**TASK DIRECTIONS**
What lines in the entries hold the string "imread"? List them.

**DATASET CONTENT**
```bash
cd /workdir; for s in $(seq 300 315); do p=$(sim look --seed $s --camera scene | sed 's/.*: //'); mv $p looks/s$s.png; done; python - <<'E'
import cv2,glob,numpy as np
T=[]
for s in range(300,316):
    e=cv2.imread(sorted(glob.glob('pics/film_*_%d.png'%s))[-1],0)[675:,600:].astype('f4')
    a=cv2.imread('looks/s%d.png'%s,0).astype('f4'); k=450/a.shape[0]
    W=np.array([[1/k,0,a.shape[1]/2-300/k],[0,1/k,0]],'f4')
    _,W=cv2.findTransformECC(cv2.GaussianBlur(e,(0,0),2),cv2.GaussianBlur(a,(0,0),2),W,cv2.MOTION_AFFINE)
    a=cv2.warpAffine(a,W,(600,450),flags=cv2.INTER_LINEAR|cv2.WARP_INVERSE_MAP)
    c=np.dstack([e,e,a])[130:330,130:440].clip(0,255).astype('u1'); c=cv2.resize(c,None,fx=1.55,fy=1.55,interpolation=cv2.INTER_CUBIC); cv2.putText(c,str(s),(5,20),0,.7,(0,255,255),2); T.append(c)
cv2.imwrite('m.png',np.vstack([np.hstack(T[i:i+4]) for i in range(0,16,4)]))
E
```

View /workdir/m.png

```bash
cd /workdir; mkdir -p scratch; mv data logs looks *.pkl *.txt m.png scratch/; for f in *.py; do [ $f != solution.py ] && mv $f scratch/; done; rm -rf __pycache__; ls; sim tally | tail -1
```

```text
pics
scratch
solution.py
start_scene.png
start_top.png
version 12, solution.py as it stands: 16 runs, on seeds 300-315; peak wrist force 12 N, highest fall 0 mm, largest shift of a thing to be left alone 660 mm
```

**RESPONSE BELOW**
    e=cv2.imread(sorted(glob.glob('pics/film_*_%d.png'%s))[-1],0)[675:,600:].astype('f4')
    a=cv2.imread('looks/s%d.png'%s,0).astype('f4'); k=450/a.shape[0]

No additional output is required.